Created 20/12/2017 Updated 22/12/2022
20 Dec
2017

New publication : “DISTAG/TBCCd1 Is Required for Basal Cell Fate Determination in Ectocarpus.” Godfroy O, Uji T, Nagasato C, Lipinska AP, Scornet D, Peters AF, Avia K, Colin S, Laure M, Motomura T, Cock JM, Coelho SM. Plant Cell. 2017 Dec 5. pii: tpc.00440.2017. doi: 10.1105/tpc.17.00440.

BACKGROUND

Brown algae are multicellular photosynthetic marine organisms living on rocky shores across the globe and representing one of the most developmentally complex groups within the eukaryotes.
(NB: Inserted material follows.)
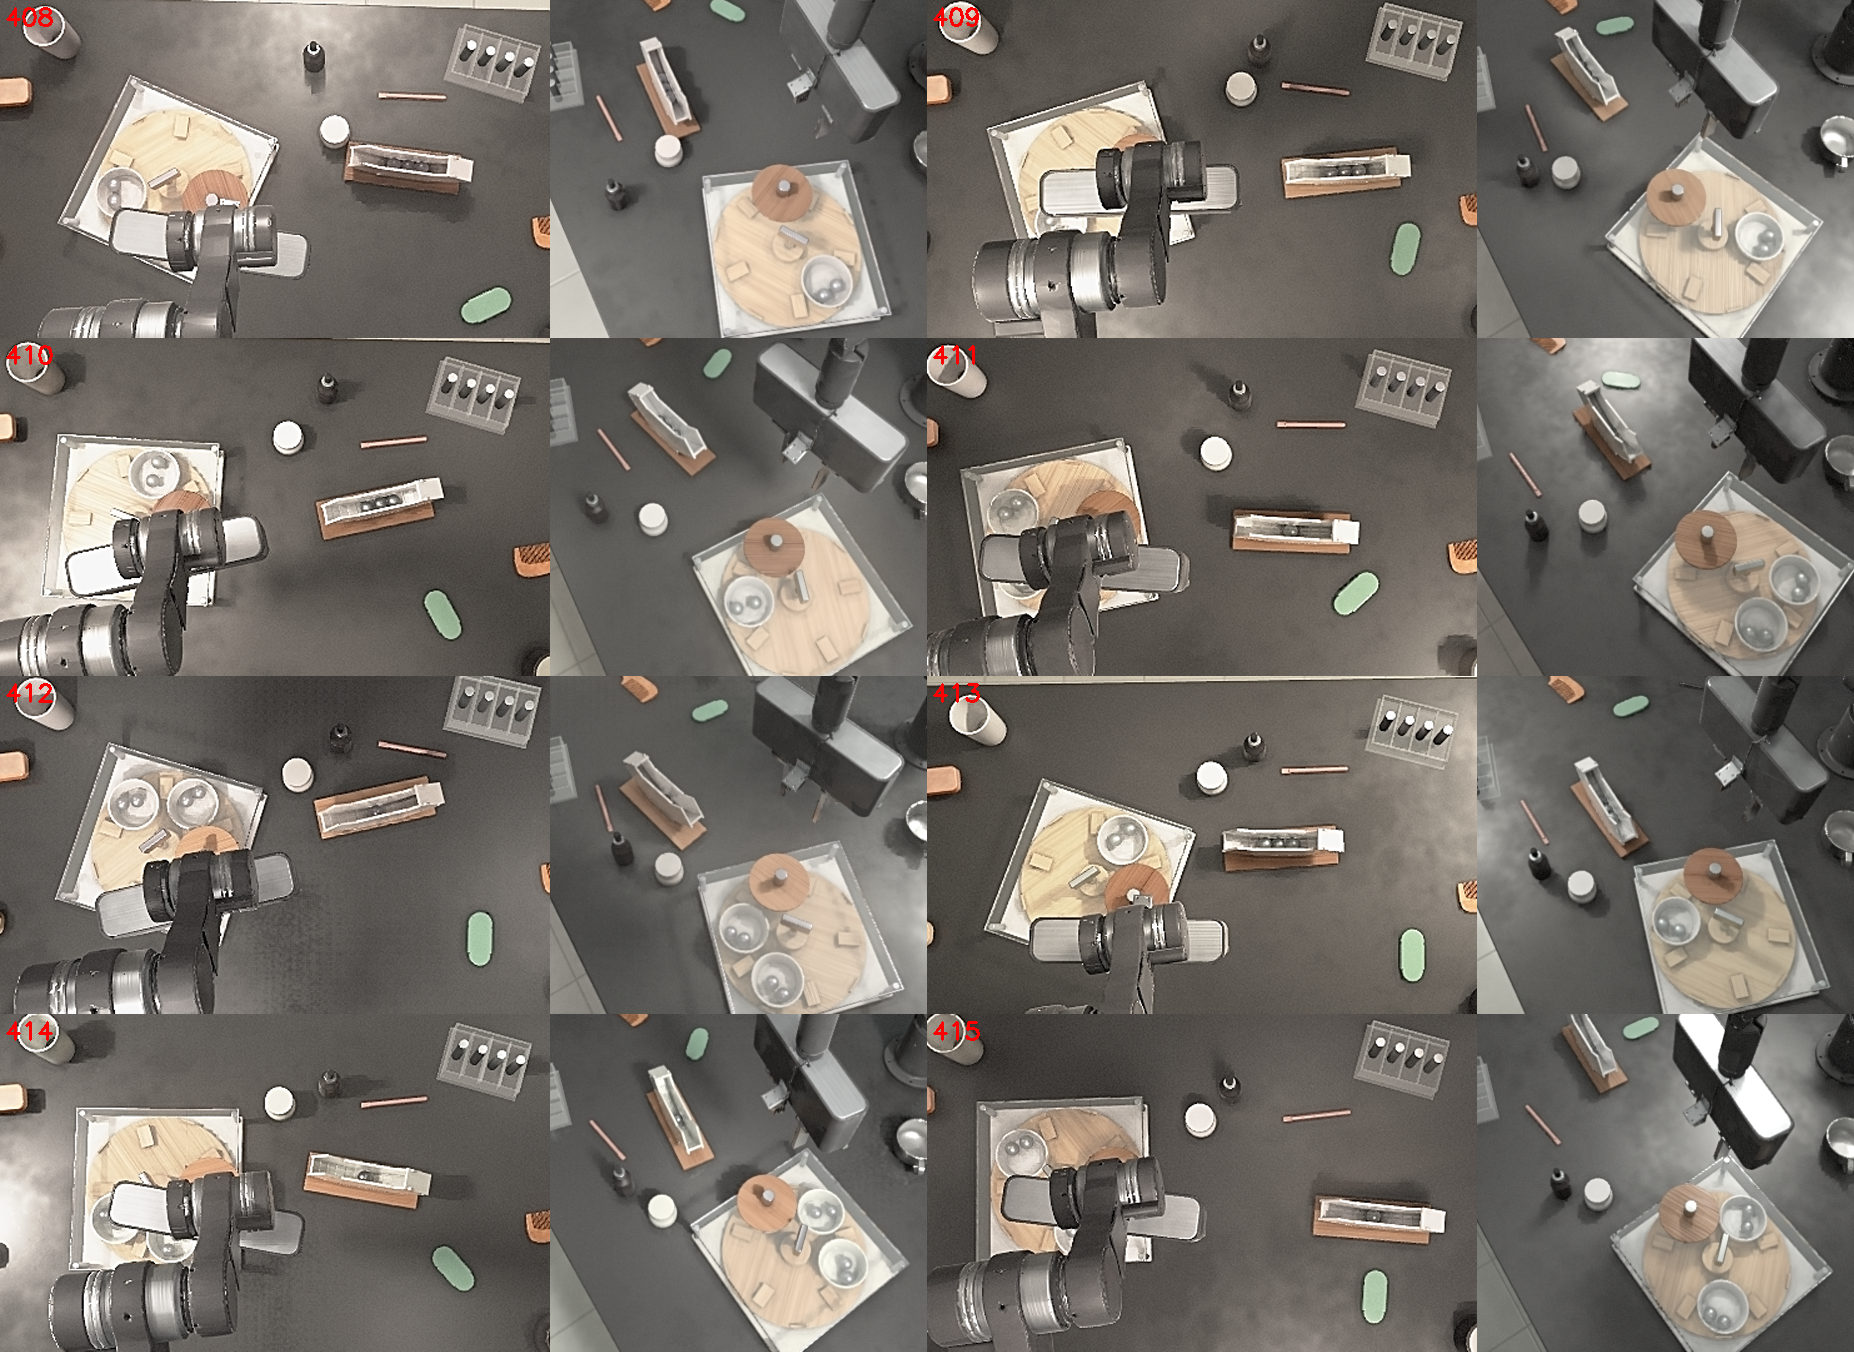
As in many land plants and animals, their main body axis is established early in development, when the initial cell gives rise to two daughter cells that have apical (‘stipe’) and basal (‘holdfast’) identities, equivalent to ‘shoot’ and ‘root’ identities in land plants, respectively. The establishment of the apical-basal axis in the model land plant Arabidopsis is controlled by a complex genetic network that is well characterized, but we have remained surprisingly ignorant about the mechanisms and genetic systems that underlie apical-basal axis formation in the brown algae.

QUESTIONS

We wanted to find out how, from a single cell released in the ocean, brown algae initiate the development of their basal system. What are the gene(s) and mechanisms involved in building a seaweed holdfast?

FINDINGS

We used Ectocarpus, a small filamentous brown alga amenable to laboratory techniques, and a range of genetic, cell biology and genomic approaches to identify and characterize a gene (DISTAG/TBCCd1) that controls the position of organelles inside the first cell of the alga, and is required for the initiation of the basal system in this organism. distag mutants therefore allowed us to link subcellular events within the initial cell with apical-basal axis formation and the acquisition of cell identities in Ectocarpus. TBCCd1 proteins are involved in cellular patterning in plants and animals, so our study has also emphasized the remarkable functional conservation of TBCCd1 proteins in regulating internal cell organization across a billion years of eukaryotic evolution.

NEXT STEPS

Further work is required to understand the exact cellular role of TBCCd1 in Ectocarpus and other brown alga, and to uncover the detailed mechanisms involved in establishing the basal system identity in these organisms. A comparative analysis of the pathways involved in cell fate determination in brown algae, green plants and animals would give a fascinating view on how developmental processes are conserved, or not, across different multicellular organisms.